April 20, 2012
By Scottie Thomaston
We are still awaiting a decision on whether the Ninth Circuit will rehear Perry v. Brown en banc or decline to do that, and stick with its narrowly drawn decision on the case. Eventually though, one of the parties will likely attempt to ask for review at the Supreme Court. Former Chief Judge Vaughn Walker, who authored the District Court decision striking down Proposition 8 on much broader grounds, recently suggested that the Supreme Court may not hear the case, leaving the Ninth Circuit decision intact by default:
Vaughn Walker, the now-retired chief judge of the U.S. District Court for the Northern District of California, told a Commonwealth Club audience April 19 that there is reason to believe the case will end in the 9th Circuit Court of Appeals, where it is currently on appeal.

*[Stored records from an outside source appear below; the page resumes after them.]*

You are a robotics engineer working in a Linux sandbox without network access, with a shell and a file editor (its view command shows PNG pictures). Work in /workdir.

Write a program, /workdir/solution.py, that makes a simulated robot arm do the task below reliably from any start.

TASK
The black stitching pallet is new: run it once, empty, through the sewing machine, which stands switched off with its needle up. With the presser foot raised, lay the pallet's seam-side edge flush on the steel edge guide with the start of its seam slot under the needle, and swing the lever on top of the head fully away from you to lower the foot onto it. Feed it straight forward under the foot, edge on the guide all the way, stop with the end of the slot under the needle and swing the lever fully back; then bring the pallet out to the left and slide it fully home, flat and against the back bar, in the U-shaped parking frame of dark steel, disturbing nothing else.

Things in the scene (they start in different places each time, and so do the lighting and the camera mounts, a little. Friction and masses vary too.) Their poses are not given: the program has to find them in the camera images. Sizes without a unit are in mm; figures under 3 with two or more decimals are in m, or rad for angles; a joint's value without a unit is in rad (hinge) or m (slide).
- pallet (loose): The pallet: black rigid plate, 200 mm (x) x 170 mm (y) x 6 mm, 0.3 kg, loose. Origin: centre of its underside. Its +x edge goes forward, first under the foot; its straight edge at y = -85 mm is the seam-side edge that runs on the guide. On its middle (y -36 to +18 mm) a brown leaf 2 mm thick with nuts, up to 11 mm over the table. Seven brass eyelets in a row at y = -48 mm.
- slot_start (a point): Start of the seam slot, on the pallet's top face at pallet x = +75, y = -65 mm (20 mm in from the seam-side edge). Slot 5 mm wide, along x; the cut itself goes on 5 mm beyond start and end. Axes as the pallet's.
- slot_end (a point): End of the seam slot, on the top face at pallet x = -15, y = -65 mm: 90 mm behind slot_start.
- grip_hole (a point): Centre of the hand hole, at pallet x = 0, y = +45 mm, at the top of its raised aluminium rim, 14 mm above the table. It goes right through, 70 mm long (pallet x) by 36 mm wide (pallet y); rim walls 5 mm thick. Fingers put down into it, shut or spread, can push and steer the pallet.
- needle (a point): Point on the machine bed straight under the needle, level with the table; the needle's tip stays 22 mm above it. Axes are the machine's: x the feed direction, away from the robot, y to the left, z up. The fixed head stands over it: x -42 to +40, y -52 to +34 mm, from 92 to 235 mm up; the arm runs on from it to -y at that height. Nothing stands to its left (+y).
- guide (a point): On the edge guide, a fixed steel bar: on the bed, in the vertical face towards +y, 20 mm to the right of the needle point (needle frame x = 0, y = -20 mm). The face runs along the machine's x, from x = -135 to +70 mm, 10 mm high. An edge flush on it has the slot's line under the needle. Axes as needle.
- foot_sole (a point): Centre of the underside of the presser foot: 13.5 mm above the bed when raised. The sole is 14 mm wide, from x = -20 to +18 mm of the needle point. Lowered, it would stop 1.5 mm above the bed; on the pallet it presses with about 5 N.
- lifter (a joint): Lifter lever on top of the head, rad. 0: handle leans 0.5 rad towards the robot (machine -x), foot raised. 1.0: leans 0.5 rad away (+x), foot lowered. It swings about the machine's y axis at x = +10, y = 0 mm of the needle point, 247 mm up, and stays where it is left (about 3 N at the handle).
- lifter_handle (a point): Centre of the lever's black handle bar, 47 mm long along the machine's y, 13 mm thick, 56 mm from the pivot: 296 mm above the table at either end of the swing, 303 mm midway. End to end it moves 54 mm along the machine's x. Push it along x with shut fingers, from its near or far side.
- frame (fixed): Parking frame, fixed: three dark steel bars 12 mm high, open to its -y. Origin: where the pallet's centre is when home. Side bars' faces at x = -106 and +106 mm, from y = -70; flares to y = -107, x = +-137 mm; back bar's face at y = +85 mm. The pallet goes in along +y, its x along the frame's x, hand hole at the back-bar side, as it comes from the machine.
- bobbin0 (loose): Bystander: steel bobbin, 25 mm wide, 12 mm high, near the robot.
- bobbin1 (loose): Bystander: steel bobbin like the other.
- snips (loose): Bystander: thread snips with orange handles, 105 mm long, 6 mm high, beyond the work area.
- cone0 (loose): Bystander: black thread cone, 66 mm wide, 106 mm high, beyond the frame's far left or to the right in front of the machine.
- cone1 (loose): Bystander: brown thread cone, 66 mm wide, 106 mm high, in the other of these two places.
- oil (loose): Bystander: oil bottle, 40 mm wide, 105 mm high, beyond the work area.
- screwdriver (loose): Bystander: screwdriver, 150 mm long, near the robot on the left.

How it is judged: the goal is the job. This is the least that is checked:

“There is some question if the Prop 8 case will go to the United States Supreme Court,” said Walker, who oversaw the Prop 8 trial and issued his ruling striking down the antigay ballot measure in 2010. “Because of the narrow grounds the 9th Circuit ruled on, they could turn down that case.”
Discussing the challenge to Proposition 8 as well as challenges to the Defense of Marriage Act, one of which is currently awaiting decision at the First Circuit Court of Appeals, Walker says:
“There seems to be no way in the world it can avoid the federal DOMA,” he said. “It will be decided one way or another. It does seem to me the notion of people deciding to get married without regard to gender is an idea whose time has come and is ever more accepted.”
Walker suggested that while review of DOMA is assured, since the Perry decision is so narrow – it does not announce a right to marriage equality, only going as far as to say that once the right is found in a state constitution it can’t be taken away – that would make it “reasonable” for the Supreme Court to deny review of the case.